Only now, the Company Lucian works for wants to approach things in a slightly different way. Instead of clearing the way for current Heroes and making their lives and stories that much better, they want to start from scratch, chronicling the rise of a Hero from his beginning, not after he’s already gotten underway. Lucian is offered the chance to fill that role, to become a man who can change the world and have stories told about him and have a team of his own working behind the scenes to make it all come together in a way that others will want to hear about.  But only if he does well in his latest job to help Moxar Lightshield take down the villain who seeks to kill a god.

This is a book for people who always ask why only the hero’s story gets told, why we don’t see the story from any perspective but the one to whom it’s all really happening. (Largely because doing so tends to not make for the greatest story, as interesting as it could be if done well…) Lucian’s story is a wonderful cross between watching a play and getting to peek backstage to see behind the scenes. Lucian himself isn’t a capital-H Hero the way the Company defines them, though nobody can deny that his “stagehand” role puts him in the hot seat as he faces down bandit hordes and ogres and unfortunate political incidents in order to further Moxar’s story. Lucian and his team have their task, but they’re picking up clues about the God Killer as they work too, and more than once Lucian wrestles with whether it’s better to keep your head down and do your job, or whether advancement and ethics mean doing something completely different and taking a more active role in what is supposed to be someone else’s story. There’s a fun meta-aspect to it all, reading a story about a story-maker (or perhaps it would be better to compare him to an editor?), who is both hero and aspiring Hero, trailing in a Hero’s wake while doing heroic things in the process.

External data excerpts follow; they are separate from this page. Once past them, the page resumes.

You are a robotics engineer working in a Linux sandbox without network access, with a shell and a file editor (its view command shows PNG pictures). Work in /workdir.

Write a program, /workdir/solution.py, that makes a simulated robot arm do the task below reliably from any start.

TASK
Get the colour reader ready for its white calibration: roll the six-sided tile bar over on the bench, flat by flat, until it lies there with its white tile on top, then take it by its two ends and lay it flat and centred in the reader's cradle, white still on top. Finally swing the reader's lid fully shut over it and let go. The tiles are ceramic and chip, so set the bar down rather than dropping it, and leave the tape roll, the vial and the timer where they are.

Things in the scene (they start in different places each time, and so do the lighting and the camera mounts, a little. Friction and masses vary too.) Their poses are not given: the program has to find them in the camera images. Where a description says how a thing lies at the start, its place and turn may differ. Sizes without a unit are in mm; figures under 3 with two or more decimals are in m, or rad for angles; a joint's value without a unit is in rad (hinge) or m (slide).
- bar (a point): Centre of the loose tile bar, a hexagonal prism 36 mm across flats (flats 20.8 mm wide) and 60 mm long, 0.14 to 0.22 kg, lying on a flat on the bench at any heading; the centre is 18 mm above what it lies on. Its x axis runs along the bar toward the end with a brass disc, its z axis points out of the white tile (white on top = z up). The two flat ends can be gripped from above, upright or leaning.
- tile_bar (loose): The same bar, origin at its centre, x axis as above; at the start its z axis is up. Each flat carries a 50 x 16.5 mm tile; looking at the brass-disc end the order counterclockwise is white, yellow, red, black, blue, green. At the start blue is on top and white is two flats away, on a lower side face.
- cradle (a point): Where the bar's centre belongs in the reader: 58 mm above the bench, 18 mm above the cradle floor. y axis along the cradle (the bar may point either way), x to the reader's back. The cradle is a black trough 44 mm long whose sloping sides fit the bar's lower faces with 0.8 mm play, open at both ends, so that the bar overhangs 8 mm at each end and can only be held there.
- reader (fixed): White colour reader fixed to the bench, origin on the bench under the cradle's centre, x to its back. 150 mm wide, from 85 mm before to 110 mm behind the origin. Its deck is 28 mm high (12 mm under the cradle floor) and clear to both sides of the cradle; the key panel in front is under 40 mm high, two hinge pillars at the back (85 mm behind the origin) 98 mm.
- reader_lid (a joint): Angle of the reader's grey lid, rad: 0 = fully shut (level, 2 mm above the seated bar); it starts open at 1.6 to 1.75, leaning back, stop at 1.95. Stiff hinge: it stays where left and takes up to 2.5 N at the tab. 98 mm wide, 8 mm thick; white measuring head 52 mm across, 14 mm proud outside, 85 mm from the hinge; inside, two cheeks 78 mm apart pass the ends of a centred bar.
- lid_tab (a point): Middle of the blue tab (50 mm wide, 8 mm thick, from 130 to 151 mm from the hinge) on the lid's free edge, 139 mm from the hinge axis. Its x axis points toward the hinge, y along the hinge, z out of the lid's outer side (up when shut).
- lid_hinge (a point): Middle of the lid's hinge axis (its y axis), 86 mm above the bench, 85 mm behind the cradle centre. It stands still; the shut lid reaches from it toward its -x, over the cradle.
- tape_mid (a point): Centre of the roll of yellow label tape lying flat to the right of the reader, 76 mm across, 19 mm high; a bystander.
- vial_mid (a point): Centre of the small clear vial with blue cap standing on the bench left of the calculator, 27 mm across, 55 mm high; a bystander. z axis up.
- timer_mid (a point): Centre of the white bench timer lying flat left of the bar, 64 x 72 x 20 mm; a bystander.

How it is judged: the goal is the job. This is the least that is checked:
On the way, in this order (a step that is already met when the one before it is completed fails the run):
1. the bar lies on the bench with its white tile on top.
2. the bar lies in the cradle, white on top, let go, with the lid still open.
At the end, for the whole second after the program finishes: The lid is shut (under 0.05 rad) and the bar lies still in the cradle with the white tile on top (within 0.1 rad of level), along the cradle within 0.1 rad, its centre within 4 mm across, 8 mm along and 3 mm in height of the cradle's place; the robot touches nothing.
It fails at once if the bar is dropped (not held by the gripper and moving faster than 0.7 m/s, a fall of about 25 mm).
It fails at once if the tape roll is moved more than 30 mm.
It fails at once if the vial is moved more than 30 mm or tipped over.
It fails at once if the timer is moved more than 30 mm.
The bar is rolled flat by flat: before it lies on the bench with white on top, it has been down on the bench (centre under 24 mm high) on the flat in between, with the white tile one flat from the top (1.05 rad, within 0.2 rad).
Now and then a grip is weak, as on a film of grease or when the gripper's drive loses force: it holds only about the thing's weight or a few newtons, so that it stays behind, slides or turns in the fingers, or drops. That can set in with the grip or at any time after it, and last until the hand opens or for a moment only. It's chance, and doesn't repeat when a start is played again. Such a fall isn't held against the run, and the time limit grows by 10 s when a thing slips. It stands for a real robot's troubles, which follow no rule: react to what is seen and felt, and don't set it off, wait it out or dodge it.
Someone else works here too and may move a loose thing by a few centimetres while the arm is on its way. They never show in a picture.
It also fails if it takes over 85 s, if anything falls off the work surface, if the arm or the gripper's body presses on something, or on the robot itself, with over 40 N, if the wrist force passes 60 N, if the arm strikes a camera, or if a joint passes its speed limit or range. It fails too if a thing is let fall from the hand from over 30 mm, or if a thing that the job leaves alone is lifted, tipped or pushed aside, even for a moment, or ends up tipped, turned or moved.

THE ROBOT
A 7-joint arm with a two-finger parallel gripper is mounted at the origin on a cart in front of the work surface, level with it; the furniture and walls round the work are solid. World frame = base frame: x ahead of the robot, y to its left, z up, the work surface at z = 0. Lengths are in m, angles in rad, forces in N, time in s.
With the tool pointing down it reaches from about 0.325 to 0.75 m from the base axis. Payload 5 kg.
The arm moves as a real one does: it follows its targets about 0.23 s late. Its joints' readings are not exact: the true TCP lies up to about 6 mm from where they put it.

Demi Heroes relies a lot on tropes, unsurprisingly. Company-aided Heroes are paragons of goodness and strength and morals, always bearing the burden of defeating evil wherever it may be found, which is practically a textbook definition of the kind of hero we see in many stories through the ages, and also the kind of hero that has fallen further from favour in recent years as readers crave more nuanced and morally-grey protagonists in their fiction. The story takes a bit of a satirical tone when it comes to those classic tropes, as even in the context of the in-book world those Heroes are to no small degree molded, almost custom-made, for the people who want to hear stories about them and feel inspired. They’re archetypes, not real people doing things that real people do. It’s not that the Hero didn’t kill a dragon, but the dragon was drugged and not as dangerous as it would normally be, so that the Hero can properly kill it and make people feel good about Heroes.

But even as the book pokes fun at tropes and archetypes, it falls prey to them with pretty much every other character. These days, admittedly, it’s hard to write a character that isn’t tropey, since so many things have been done that even inversions of tropes have becomes tropes themselves. The know-nothing know-it-all. The mage who can’t properly use magic. The bard who can’t sing. The man whose appearance is brutish and terrifying but really he wants to heal people instead of hurt them. They’re not really clever inversions, not any more than someone writing a vampire who feels faint at the sight of blood. Funny for a moment, until you realise that dozens of people before you also thought it was funny for a moment when they did it. Lucian and his party aren’t much more original than the character of Moxar Lightshield.

Which, honestly, may well have been Lynch’s intent, since making fun of classic character roles is a big theme here, as well as looking behind the scenes at the people who make stories happen. Lucian’s party may well have consisted of such characters specifically because the Company wanted that kind of party around, because they were characters they felt people wanted to hear about. So we have a storyteller writing about a company of storytellers trying to tell a story about people aiding in creating a story. It’s all very head-twisty and fun, and I think the fun of the implications made up for the characters not always being particularly strong or original.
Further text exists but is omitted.